Controversial Notes About an Embattled Composer

shosta

Solomon Volkov (Ed.): Testimony. The Memoirs of Dmitri Shostakovich. ISBN 978-0-571-22792 ⭐️⭐️⭐️ Such a thrilling book! Brimfull with interesting details and funny anecdotes. Written in a riveting style. My insight into the motives and emotions, my understanding of the brilliant mind of one of my favourite composers grew in leaps. A fascinating life, full of contradictions, marked by sorrow and joy, desperation and optimism, narrated by Dmitry Shostakovich himself. If only I could be sure that these memoirs are authentic.

Since the book was published by Solomon Volkov in 1979, the discussion has been raging. Is the story, as Volkov renders it, true? Volkov claimed it all happened very quickly, since the composer wanted to give his version of the story as he sensed hus own death. He and Shostakovich would have met between 1972 and 1973 for several lengthy interview sessions, and Volkov claimed to have scrupulously noted the composers memories, explanations etc. The manuscript apparently was smuggled into the West, and was to be published after the composer’s death. Volkov has been challenged by musicologists to share the original notes, which he refused to do.

So did Volkov make it all up? He and Shostakovich were well acquainted, and several witnesses confirmed that the two met several times to write Shostakovich’s memoirs. The common project’s goal was to portray composer caught between party loyality and creativity. To shed some light on the ideological constraints that Shostakovich sometimes accepted and sometimes overcame, at great personal risks, at least as long as Stalin lived.

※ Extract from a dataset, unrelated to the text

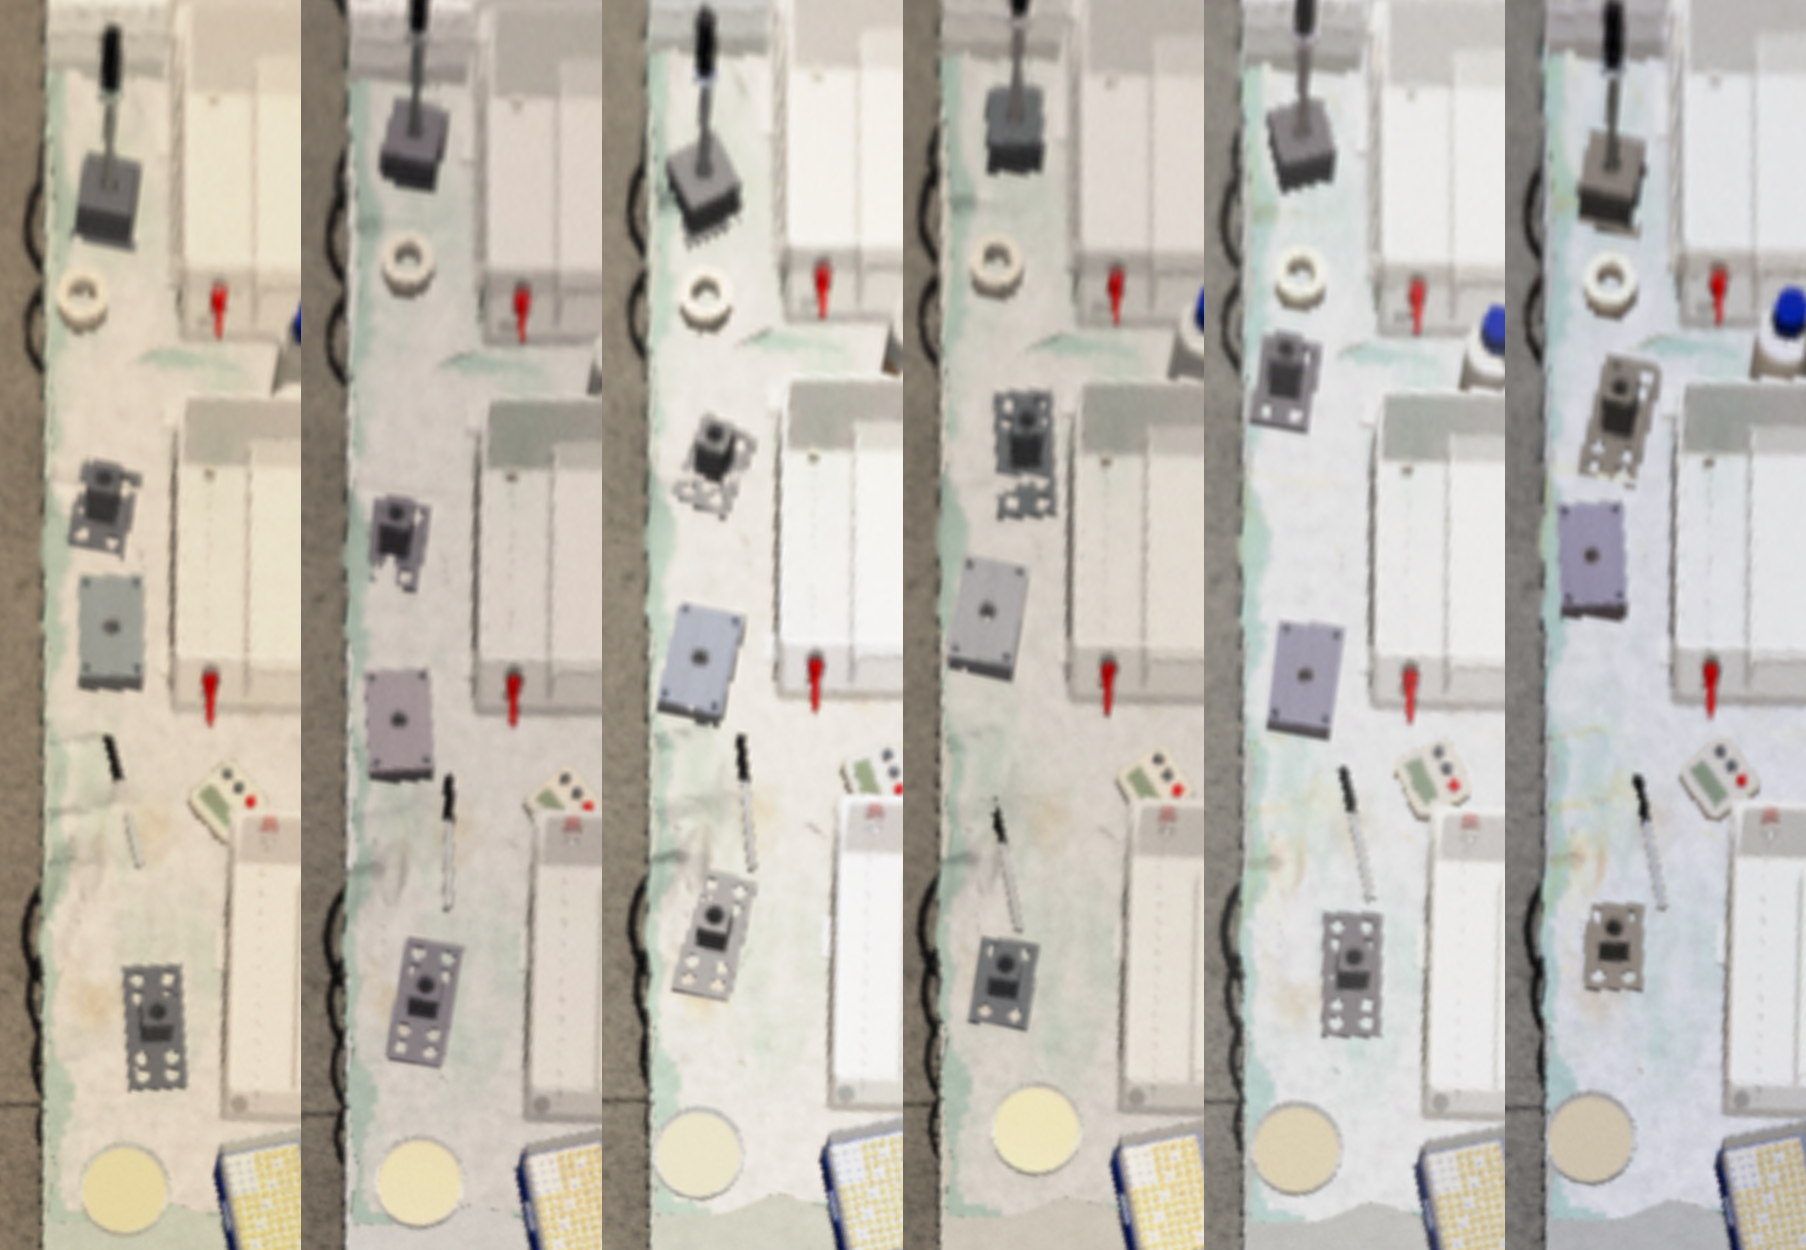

Volkov shows the composer as a clandestine opponent to the Soviet system, his music being full of hidden allusions about Stalin’s tyranny. He casts Shostakovich as an implaccable accuser of Soviet (un)cultural policies, an eyewitness of the destruction of Russia’s artistic heritage in the name of “Socialist Realism”, the official cultural ideology. A riskless endeavour once Shostakovich was dead – he died in 1975 – and Volkov safely lived in the United States.

But is this Shostakovich narrating his life or Volkov narrating Shostakovich’s life? The New York musicologist Laurel Fay identified eight passages in the book which she asserts had been copied by Volkov from articles or speeches previously published by Shostakovich. This casts a shadow over the authenticity of the whole book. Volkov’s refusal to share the original notes, apparently reviewed by the composer, makes it hard to tell where Shostakovich ends and Volkov begins.

In 1990, the biographer Ian MacDonald published “The New Shostakovich” explaining the composer’s life and work within the context of Soviet history. The picture painted by Volkov gains some credibility, but it doesn’t mean Shostakovich said what Volkov wrote. MacDonald pointed out that the composer’s son Maxim, who had repudiated Volkov’s account while he still lived in the Soviet Union, had endorsed “Testimony” after his emigration.

Testimony, pitching the personal memory of an embattled individual against the official memory of an all-powerful state, is contentious to the last full stop”, MacDonald writes. He recommends to approach it with caution. The Soviet Union officially denounced Volkov’s book as a fabrication, MacDonald sees it as a provoking piece of counter-propaganda. The truth probably lies somewhere in the middle and remains fuzzy. That was the state of play then, and it will remain so for the near future, I guess. It doesn’t matter actually. Reading this book gave me a lot of pleasure, and, as they say in Italy: Se non e vero, e ben trovato.